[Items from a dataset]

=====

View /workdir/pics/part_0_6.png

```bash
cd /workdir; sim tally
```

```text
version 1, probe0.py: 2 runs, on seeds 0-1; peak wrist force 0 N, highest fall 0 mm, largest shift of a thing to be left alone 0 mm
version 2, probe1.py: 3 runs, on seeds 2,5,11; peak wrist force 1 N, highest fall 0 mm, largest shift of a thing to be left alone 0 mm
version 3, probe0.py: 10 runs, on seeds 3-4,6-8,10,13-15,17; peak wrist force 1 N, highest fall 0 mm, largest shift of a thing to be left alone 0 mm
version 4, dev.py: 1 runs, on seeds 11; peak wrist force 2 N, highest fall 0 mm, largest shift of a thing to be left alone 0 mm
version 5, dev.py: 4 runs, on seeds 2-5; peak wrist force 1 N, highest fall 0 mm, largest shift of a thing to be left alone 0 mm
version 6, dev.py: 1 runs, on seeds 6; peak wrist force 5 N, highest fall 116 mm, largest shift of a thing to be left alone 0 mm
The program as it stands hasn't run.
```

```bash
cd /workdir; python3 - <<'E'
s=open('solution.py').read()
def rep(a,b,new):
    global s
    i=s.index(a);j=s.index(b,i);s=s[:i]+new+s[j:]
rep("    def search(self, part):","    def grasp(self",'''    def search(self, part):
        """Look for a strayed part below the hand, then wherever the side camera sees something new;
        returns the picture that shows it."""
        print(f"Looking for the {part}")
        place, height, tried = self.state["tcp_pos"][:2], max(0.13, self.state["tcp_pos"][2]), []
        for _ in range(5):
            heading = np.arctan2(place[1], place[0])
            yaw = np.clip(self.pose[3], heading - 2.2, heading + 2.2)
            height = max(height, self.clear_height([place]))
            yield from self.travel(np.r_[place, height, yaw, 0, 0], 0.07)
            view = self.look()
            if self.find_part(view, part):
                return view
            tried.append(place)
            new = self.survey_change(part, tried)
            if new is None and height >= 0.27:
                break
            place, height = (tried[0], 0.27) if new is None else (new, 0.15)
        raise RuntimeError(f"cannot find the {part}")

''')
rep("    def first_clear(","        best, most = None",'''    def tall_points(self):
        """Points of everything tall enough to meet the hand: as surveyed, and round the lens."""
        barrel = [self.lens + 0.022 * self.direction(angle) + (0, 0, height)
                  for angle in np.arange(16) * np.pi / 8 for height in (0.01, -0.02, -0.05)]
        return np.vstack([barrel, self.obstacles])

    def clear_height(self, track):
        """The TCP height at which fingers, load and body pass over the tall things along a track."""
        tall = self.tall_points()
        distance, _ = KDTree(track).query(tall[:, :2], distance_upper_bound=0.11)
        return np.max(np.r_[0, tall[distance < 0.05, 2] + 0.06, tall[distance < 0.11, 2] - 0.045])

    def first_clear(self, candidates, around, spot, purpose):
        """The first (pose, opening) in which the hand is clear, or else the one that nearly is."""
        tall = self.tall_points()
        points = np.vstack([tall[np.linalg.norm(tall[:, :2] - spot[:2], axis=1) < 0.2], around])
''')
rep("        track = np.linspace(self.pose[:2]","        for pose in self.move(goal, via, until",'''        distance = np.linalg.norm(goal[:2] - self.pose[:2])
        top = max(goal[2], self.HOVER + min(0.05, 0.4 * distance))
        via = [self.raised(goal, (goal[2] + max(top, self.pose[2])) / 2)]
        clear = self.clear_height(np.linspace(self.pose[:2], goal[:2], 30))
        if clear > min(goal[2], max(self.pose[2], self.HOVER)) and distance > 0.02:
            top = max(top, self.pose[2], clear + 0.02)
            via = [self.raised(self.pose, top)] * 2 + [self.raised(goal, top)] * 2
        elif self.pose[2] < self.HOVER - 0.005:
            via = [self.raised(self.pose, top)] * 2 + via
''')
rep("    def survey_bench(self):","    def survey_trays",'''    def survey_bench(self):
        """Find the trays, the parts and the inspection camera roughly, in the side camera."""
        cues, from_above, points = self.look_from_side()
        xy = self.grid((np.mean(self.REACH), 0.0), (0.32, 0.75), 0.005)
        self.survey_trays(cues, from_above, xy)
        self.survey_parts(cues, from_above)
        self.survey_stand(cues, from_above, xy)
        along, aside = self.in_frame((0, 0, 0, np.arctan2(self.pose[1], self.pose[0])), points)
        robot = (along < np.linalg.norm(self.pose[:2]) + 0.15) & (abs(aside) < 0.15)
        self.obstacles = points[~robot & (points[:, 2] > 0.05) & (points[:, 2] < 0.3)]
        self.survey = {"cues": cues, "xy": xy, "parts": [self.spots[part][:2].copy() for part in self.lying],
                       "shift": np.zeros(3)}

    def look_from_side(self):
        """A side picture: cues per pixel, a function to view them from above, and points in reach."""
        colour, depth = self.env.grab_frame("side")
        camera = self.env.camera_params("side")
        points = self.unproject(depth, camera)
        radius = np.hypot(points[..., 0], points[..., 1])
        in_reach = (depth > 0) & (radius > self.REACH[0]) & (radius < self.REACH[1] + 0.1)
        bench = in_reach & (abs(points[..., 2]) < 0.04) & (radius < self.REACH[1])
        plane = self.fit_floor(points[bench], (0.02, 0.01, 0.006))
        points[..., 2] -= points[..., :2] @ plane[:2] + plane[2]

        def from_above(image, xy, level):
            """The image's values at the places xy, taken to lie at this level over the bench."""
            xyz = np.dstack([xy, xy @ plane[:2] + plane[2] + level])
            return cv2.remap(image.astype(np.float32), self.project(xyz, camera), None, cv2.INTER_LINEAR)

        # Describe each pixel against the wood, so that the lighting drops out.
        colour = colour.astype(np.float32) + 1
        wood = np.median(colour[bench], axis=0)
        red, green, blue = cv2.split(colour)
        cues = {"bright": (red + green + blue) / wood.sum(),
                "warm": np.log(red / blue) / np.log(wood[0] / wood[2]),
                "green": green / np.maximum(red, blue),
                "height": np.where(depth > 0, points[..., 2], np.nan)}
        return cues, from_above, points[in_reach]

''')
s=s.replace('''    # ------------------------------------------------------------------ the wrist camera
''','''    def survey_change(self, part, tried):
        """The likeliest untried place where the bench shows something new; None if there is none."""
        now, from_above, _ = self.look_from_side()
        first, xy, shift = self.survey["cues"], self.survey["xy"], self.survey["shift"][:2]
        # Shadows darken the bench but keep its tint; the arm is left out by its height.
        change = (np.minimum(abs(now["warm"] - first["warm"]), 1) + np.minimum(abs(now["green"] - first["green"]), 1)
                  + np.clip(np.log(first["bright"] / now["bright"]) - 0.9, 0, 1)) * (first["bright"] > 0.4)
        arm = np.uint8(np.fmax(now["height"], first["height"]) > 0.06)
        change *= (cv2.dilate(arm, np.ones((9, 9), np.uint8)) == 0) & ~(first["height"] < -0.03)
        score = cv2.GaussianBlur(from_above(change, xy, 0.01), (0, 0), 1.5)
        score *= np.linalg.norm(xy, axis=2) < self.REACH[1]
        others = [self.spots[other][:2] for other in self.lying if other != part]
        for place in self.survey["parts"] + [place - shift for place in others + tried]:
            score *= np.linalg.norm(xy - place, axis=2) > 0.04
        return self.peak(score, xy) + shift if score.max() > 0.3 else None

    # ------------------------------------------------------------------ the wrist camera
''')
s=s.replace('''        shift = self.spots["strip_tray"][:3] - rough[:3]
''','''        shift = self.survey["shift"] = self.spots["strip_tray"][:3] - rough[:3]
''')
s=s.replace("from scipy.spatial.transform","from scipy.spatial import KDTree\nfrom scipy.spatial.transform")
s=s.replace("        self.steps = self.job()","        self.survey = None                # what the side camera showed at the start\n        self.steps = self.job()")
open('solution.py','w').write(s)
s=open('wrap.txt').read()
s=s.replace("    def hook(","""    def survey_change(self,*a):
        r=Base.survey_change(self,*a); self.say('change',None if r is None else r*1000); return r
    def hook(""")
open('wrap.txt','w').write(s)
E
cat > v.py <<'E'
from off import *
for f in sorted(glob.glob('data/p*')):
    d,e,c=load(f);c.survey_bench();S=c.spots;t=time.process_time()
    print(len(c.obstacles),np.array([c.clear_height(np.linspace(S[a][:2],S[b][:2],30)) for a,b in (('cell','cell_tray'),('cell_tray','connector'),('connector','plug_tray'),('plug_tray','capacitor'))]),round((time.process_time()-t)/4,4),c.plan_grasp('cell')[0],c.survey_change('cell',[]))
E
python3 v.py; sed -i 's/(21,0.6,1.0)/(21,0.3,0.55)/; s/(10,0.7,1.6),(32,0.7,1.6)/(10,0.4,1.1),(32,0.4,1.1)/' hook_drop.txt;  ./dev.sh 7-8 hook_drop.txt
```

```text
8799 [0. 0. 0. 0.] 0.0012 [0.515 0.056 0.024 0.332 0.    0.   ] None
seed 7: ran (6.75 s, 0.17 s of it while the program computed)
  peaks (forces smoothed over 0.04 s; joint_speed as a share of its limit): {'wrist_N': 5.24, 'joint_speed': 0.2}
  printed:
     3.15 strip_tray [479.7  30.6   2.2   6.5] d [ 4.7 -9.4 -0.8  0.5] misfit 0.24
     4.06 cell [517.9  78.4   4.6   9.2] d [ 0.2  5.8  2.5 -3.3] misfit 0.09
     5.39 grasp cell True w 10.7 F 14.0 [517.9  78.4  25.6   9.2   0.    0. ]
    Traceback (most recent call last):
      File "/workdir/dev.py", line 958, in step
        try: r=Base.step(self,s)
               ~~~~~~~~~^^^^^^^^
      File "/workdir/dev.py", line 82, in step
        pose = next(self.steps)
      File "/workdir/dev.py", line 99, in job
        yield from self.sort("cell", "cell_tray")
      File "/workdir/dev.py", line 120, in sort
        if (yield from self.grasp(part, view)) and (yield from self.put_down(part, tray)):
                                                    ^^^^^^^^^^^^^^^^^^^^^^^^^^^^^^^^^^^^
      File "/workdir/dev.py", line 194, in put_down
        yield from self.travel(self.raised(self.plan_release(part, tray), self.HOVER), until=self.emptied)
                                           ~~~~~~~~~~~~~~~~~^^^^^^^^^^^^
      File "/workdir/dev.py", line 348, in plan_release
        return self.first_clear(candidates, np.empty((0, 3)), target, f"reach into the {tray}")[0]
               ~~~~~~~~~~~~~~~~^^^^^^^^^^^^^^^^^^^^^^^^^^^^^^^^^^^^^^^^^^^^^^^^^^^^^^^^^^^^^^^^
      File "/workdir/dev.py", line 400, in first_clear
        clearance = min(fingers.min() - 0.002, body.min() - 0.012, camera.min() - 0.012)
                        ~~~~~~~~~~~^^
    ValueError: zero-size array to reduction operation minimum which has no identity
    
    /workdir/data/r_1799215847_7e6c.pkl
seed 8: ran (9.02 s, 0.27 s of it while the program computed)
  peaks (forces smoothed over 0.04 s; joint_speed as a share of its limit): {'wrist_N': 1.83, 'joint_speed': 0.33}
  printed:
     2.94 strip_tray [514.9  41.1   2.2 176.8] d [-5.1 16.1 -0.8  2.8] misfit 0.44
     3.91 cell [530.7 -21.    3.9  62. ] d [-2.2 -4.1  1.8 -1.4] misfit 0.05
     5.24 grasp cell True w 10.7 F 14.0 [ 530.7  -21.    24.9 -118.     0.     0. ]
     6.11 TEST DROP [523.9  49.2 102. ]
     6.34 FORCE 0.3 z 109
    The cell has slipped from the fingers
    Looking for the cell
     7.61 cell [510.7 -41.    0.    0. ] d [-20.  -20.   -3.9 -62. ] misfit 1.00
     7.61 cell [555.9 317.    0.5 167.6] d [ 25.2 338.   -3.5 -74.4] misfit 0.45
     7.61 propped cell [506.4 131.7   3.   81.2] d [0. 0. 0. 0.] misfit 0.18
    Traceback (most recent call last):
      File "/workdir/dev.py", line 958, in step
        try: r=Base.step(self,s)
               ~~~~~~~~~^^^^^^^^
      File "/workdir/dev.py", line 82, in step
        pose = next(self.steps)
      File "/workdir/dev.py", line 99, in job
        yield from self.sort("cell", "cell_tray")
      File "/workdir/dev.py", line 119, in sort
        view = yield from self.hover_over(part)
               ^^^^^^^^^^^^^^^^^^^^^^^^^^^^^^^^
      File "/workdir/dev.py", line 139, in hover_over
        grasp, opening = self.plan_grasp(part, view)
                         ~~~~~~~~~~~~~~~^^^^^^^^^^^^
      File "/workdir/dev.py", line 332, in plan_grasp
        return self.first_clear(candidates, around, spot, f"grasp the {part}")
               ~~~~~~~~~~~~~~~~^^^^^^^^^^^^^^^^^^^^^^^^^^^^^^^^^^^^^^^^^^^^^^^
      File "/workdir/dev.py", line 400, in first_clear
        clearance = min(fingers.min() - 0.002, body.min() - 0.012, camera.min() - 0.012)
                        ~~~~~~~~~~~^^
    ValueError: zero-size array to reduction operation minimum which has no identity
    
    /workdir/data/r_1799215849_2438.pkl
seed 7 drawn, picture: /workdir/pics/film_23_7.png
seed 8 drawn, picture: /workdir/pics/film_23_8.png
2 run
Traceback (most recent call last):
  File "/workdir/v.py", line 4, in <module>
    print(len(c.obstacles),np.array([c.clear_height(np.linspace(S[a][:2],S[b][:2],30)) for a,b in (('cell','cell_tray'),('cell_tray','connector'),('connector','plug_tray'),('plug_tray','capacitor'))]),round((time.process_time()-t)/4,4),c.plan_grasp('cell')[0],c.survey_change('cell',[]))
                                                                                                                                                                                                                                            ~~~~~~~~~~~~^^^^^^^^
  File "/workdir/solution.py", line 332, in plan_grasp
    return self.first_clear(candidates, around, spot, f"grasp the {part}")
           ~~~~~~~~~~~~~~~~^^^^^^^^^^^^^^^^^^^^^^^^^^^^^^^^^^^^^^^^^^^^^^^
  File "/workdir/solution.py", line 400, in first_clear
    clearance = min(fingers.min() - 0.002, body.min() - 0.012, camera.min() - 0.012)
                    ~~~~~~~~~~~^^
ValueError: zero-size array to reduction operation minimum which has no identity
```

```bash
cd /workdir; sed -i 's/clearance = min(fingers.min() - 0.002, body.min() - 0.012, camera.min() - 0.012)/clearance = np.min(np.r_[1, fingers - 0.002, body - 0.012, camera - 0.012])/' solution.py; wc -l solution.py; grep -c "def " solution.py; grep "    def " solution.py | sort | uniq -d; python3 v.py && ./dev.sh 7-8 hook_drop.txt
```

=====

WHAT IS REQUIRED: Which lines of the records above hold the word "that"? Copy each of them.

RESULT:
        returns the picture that shows it."""
        """The first (pose, opening) in which the hand is clear, or else the one that nearly is."""
        # Describe each pixel against the wood, so that the lighting drops out.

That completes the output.